For those that didn't trust reiserfs, I will say this, Jeff M. did a good job of making patches for SuSE/SUSE... and so it was really the only platform for reiserfs IMHO, but given it was the only enteprise distro with journaled filesystem and lvm for such a long time, etc., etc. The SUSE folks made reiserfs work and work even better by adding extended attributes and the like... good job. But alas, that support ended some time ago.
Reiserfs is much more of a complex data structure written to disk and therefore bad sectors did tend to make things quite bad. But one could argue that a bad sector in the right place on ext3/4 does equally as bad things (could even be worse), it's just easier to hit a bad place with reiserfs.

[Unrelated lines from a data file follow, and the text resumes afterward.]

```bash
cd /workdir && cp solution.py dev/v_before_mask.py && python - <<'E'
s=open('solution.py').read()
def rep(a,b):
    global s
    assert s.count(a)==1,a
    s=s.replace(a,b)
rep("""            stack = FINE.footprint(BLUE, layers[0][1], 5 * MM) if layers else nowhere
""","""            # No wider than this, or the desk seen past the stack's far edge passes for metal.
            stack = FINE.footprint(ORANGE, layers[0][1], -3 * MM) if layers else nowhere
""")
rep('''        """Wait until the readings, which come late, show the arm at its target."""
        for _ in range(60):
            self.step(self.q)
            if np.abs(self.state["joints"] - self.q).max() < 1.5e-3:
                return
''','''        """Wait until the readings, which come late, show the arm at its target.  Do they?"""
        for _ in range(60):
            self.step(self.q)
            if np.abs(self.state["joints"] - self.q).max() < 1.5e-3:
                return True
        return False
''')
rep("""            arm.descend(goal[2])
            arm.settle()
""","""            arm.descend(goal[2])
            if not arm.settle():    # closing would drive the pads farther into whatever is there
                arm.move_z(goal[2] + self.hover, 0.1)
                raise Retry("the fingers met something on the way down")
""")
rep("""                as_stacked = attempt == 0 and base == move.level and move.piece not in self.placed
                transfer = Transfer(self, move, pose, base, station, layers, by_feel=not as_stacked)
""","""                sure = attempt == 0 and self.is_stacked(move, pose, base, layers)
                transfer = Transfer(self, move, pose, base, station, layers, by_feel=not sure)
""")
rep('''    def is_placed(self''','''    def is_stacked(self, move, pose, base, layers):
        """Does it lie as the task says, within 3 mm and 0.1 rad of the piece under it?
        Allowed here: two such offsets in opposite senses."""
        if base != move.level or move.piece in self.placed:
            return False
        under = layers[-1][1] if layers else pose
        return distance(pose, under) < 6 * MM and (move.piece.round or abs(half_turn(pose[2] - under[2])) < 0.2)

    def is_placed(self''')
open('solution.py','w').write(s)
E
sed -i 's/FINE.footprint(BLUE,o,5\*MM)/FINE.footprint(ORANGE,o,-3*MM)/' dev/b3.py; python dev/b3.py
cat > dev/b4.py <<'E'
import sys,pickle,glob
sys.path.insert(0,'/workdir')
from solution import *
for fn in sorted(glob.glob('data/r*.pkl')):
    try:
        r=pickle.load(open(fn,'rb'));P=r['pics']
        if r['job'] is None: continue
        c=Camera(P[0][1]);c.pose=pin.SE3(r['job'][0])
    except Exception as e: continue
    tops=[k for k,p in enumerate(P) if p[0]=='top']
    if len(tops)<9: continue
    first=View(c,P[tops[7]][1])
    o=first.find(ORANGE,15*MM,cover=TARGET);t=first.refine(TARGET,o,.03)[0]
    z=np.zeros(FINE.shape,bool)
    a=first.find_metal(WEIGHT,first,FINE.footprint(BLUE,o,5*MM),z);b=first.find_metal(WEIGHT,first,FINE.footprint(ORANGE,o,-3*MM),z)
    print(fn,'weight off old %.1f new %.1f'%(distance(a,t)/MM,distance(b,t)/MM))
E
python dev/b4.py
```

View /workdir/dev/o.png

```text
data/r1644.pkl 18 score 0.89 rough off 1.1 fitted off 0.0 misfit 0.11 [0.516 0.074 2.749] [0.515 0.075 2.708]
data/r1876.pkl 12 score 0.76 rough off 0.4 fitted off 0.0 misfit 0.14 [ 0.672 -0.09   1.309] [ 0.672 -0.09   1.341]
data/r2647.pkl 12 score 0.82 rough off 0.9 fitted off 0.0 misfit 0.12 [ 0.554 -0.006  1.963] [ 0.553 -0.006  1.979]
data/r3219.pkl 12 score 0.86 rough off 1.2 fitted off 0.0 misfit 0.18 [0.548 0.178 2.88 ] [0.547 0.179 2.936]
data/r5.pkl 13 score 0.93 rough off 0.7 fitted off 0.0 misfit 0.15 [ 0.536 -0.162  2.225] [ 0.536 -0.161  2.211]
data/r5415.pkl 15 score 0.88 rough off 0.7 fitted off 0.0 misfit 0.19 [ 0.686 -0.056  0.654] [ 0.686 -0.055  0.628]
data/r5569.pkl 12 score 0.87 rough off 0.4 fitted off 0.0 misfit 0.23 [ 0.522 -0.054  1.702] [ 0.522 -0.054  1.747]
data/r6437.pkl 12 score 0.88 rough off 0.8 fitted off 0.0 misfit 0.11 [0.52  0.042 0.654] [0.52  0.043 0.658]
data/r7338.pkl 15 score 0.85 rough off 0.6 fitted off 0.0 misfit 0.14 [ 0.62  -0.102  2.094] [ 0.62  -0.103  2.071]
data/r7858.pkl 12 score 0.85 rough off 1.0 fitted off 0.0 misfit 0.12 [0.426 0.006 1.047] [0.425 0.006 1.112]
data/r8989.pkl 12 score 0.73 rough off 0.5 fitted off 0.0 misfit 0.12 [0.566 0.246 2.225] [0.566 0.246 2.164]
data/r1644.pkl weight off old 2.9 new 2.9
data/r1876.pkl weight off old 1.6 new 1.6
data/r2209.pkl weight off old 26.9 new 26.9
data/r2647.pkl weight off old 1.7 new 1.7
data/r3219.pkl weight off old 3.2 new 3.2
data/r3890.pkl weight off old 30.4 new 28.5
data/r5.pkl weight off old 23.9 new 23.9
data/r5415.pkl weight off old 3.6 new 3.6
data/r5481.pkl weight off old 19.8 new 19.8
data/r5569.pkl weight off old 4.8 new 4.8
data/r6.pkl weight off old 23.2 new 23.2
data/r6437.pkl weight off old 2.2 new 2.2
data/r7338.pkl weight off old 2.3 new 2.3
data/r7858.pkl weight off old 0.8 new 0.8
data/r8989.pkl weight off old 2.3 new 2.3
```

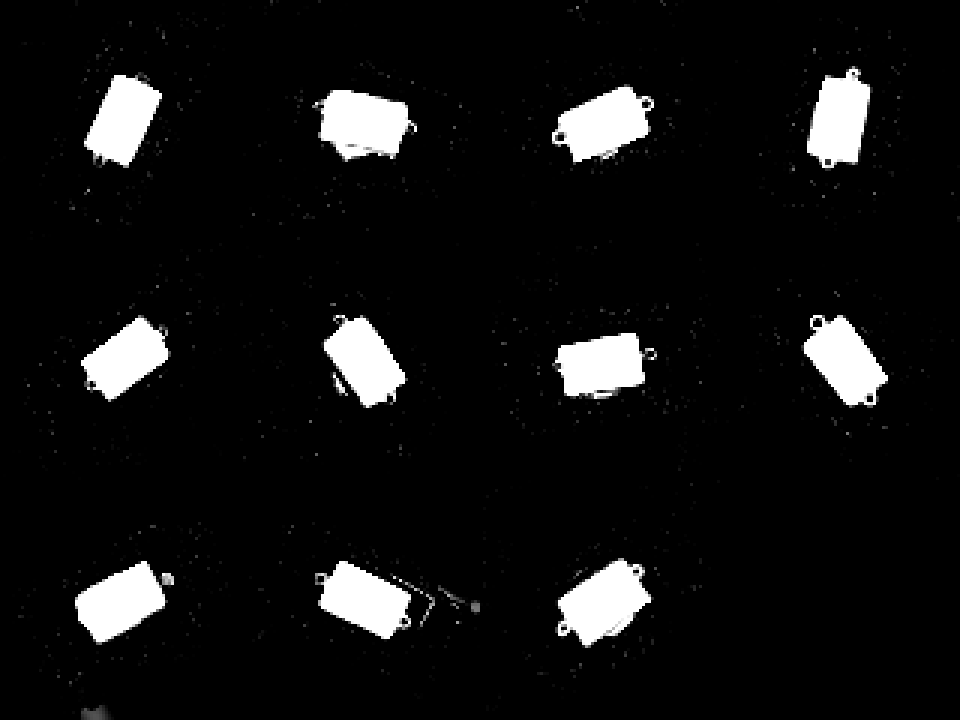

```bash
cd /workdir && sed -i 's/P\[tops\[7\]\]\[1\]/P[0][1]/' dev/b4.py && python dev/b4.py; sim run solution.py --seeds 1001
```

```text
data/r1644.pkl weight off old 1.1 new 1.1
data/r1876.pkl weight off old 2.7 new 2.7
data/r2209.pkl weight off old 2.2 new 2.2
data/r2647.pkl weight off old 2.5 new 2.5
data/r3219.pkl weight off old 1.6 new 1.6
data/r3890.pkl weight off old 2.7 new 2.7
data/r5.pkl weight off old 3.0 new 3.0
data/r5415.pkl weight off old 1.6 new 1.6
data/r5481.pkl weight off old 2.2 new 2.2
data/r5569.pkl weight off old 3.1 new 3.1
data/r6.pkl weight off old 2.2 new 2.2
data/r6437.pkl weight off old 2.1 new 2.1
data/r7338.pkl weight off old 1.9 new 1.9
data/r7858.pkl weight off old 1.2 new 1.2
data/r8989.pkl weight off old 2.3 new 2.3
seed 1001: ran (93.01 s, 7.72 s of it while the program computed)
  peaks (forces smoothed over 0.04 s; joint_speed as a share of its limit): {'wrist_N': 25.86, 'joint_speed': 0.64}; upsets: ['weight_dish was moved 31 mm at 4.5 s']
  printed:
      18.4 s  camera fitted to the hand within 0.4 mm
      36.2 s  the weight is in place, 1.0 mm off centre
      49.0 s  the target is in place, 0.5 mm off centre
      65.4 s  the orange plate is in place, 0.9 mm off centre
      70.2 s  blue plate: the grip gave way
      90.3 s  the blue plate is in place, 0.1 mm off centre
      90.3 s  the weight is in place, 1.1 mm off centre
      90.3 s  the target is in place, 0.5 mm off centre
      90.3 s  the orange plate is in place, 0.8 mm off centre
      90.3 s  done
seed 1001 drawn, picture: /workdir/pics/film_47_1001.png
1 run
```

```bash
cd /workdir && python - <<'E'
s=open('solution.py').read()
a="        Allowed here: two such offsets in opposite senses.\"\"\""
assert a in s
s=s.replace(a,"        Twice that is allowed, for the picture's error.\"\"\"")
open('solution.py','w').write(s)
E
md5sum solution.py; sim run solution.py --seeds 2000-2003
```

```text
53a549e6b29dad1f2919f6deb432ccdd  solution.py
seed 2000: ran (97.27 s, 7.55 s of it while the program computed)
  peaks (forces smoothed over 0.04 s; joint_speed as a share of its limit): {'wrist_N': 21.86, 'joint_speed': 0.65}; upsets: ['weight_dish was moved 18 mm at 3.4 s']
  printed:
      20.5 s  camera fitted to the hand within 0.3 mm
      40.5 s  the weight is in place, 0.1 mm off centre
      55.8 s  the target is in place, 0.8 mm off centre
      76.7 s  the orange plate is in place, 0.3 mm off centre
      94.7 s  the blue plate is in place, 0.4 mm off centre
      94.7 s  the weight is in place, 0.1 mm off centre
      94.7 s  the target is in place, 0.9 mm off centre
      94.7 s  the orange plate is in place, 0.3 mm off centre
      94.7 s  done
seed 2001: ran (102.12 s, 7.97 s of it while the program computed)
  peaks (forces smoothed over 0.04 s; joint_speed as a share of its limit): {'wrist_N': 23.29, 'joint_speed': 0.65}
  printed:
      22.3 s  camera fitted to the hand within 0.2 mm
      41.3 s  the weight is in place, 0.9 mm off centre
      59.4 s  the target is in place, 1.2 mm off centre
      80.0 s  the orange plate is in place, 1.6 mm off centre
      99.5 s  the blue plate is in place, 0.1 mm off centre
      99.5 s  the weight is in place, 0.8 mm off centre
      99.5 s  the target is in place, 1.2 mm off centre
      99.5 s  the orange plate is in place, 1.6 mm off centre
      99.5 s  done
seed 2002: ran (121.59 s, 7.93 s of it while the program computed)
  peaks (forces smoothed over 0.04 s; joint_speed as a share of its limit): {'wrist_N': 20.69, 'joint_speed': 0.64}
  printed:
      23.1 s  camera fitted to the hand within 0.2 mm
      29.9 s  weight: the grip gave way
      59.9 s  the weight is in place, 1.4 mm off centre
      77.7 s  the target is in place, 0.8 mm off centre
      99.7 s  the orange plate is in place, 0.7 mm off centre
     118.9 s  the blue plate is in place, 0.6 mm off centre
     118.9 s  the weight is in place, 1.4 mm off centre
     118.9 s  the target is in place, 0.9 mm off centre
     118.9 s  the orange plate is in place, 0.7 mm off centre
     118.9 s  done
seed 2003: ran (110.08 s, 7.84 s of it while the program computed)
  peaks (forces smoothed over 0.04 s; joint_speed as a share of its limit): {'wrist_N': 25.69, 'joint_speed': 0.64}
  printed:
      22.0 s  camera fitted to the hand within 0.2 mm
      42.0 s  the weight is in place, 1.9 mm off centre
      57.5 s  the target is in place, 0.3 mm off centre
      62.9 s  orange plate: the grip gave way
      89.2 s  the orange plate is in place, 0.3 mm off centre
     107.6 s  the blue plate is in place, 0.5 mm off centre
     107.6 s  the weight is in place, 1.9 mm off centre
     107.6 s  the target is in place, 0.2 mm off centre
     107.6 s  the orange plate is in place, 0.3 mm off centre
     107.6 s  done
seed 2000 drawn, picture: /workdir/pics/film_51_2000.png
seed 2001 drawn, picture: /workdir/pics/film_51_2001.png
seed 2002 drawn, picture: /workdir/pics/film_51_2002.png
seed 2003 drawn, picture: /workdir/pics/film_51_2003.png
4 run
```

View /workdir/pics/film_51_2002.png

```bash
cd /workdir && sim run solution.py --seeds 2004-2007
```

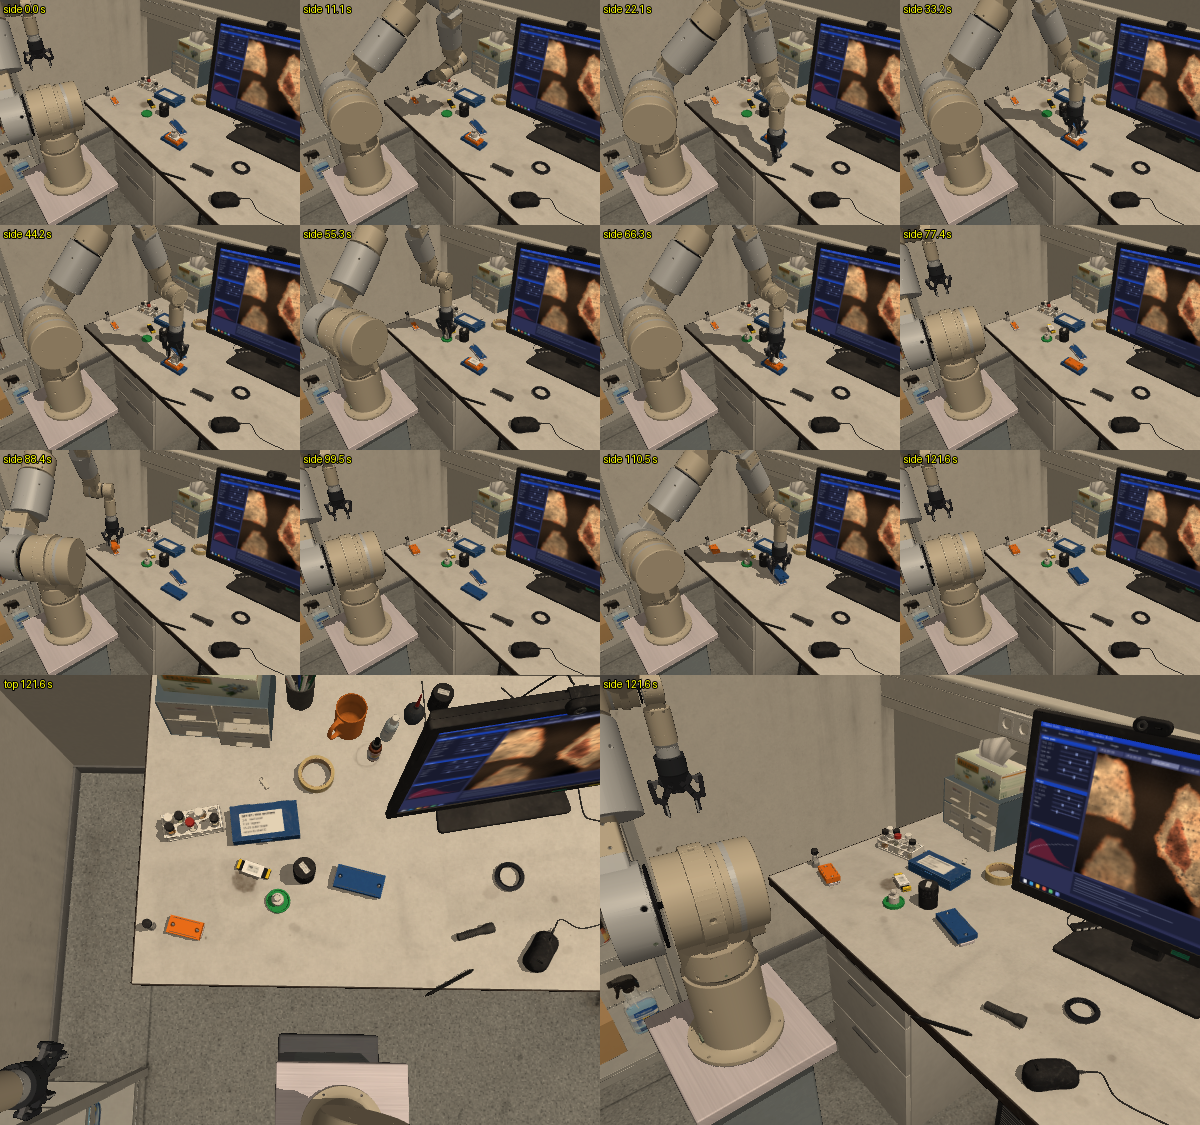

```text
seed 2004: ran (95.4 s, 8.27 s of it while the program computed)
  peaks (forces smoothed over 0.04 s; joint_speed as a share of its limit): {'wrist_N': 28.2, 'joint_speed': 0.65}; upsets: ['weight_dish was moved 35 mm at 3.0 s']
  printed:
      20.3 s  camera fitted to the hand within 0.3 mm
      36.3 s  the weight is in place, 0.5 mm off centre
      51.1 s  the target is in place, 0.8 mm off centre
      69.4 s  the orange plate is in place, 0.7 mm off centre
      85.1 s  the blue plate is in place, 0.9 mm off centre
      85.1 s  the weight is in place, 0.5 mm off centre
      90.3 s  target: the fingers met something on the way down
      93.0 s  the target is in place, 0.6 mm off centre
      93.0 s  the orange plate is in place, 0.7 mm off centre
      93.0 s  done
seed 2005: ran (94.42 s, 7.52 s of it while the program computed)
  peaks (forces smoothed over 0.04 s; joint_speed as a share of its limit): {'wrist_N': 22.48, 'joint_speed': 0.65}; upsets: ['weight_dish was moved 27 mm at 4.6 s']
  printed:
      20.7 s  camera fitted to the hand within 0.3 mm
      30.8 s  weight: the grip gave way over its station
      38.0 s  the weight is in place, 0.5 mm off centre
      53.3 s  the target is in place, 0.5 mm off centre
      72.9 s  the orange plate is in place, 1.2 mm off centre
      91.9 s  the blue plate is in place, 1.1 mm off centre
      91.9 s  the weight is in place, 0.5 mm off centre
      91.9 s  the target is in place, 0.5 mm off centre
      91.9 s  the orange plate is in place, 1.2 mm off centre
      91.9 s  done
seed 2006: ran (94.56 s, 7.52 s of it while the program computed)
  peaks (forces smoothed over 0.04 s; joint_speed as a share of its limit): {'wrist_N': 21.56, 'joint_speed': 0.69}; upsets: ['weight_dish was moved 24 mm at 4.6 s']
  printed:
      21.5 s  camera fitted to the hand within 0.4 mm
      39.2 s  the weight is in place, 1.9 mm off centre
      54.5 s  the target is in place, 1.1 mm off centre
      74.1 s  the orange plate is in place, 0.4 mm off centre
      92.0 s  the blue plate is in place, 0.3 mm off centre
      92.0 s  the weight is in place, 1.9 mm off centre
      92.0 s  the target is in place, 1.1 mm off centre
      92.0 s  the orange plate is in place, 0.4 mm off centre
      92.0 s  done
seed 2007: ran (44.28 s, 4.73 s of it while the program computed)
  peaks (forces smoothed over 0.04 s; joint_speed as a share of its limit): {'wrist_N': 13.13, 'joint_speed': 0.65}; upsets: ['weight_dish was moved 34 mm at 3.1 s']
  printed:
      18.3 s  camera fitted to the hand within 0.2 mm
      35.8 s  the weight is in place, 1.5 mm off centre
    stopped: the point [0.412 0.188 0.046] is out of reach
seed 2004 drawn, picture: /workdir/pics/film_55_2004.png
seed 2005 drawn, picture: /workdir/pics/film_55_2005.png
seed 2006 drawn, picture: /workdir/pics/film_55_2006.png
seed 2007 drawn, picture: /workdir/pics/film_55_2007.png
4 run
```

As long as the disks were good and you didn't cut power, reiserfs has been very stable. But again, on an distro (like Red Hat, for example) where there is disdain for the filesystem, sure... stay as far away from their implementation as possible (unpatched, uncared for, etc...).
I've certainly seen my share of weird anomalies with ext2/3/4.... and at least with reiserfs, I could to a rebuildtree and usually get everything back... can't say the same for the others. But in all fairness to compare ext2/3/4 to reiserfs is very much apples to oranges. While a few nice features like extents made it in... those filesystems still show their ancient (and I mean that in a fuddy duddy way) roots.
So... love reiserfs, hate reiserfs, the fact is, without good maintenance, it has to die... that's just the way it is. Sure, the kernel devs can keep it limping along, but eventually, it's going to rot.
Who knows, maybe Reiser4 will be the "answer"?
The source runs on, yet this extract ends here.